RISOTTO BY
COMMITTEE
22 April 22, 2003
At one point there were three cooks--all male--stiring big bubbling pots of
risotto for our Easter dinner last night. Risotto is not a traditional dish for our Easter
family celebrations, but my sister-in-law had decided to "go Italian" this
year--and what better dish to go Italian with than risotto?
It was a big deal. There was a huge bowl of chopped mushrooms which had been carefully
chopped before we arrived. There was an equally large bowl of chopped onions. It was a
slow-cook process and everyone took turns checking in to see about the progress of the
risotto.
The whole meal (there were also 2 legs of lamb, a huge cesar salad with home-made
croutons, and a green bean salad) had been lavished with care. My sister-in-law throws one
hell of a dinner party.
She decorates her house to the 9s at Easter time and finds the cutest figures to
decorate the table. For a couple of years in a row, white bunnies hid behind big glass
bowls of floating candles (when I first learned about floating candles and what a nice
thing they were).
This year, though, it was an Italian theme. Though there were 15-20 of us (or so) for
dinner, she'd managed to find the perfect plates and bought enough to serve all of
us--three different courses. The white bunnies had been replaced by adorable brown bunnies
and in the place of the bowls of floating candles, she had large standing bowls of fruit
and glasses with tall breadsticks standing in them. The look of the table, combined with
the tapestry and paintings all depicting Italian themes, and the opera CD playing in the
family room left no doubt about the ambience she was trying to create.

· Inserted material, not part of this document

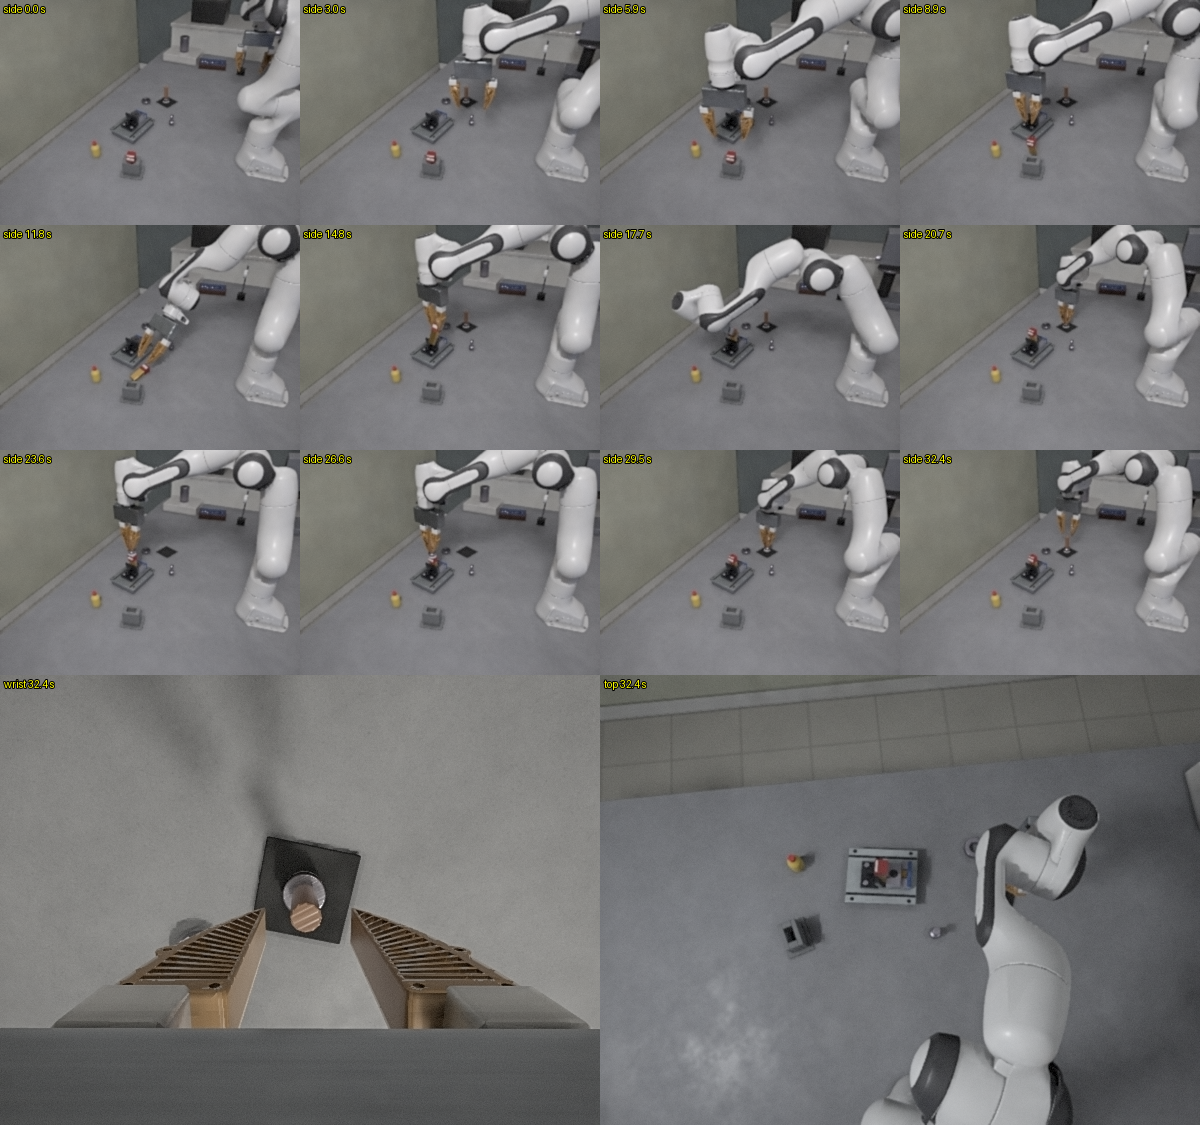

I'd like to learn how to create an ambience. If "chaos" is an ambience, I've
been wildly successful. Martha Stewart I ain't. My idea of ambience for a casual dinner
(which we rarely have, for obvious reasons) is to push all the stuff on the table into one
pile so the extra person at the table won't have to eat with elbows resting on a stack of
catalogues I'm going to go through some day.
My mother was telling me about working with a committee to make centerpieces for the
dinner tables for a fashion show she was helping to coordinate. I didn't quite picture the
look, but it had something to do with live plants, cocktail umbrellas and wire.
At the recent roast-a-doc for which I was the photographer, Dr. G's wife and her
committee made wonderful centerpieces out of coconut sand, and orchids, creating the luau
theme she was going for. A year or two at Easter, my sister-in-law used squares of sod,
with real grass growing on it and hid the Easter bunnies and the eggs in there. It was
really unique, and quite lovely (despite the flying insects that were hiding in the
grass).
I have sometimes been known to take a big candle, plunk it in the center of a table and
try to drape some cloth around it and call it clever. I did spend several months watching
Christopher Lowell and heard him talk over and over again about how "elegant"
you can get by varying heights of candles and draping marvelous things over them.
Mine always looked like a pile of laundry that someone laid some candles down in.
Somehow "elegance" was never quite a word I would use to describe it.
I have finally gotten Christmas table decorations down to a science. We went to
a Christmas party for Walt's office a few years back and the hostess had done a lovely
thing with some artificial greenery and votive candles. It worked so well I've copied it
every year. I know it's time for a change, but untill I go to another fancy dinner party,
I'm fresh out of ideas.
I am a little more competent in the kitchen, however. I can whup up a 7 course
Chinese meal for 12 people while hardly breaking a sweat. I am not afraid to try new
things out on guests, because we entertain so seldom that I never have a chance to perfect
them before a guest comes to dinner.
Heck, I can even make--and have made--risotto. I will not say it was a howling success,
but it was made with the utmost care and in the best spirit of Martha Stewart.
I have this dream. It's a dream of a house where there are no tsatskes. Where all the
dishes and the silverware match. Where tablecloths and napkins match. Where there are
fresh flowers and candles on the table. Where the table always looks lovely and at
dinnertime the meal is as pretty to look at as to eat.
Then I wake up, open the freezer, try to decide what I'm going to make with another
frozen chicken breast, and hope that the pile of junk on the table (which is still covered
with the tablecloth from Christmas) doesn't fall over into the dinnerplate while we're
eating.
But once in awhile I get to go out and see how the other half lives, and have risotto
and breadsticks while little bunnies look at me with big, luminous eyes.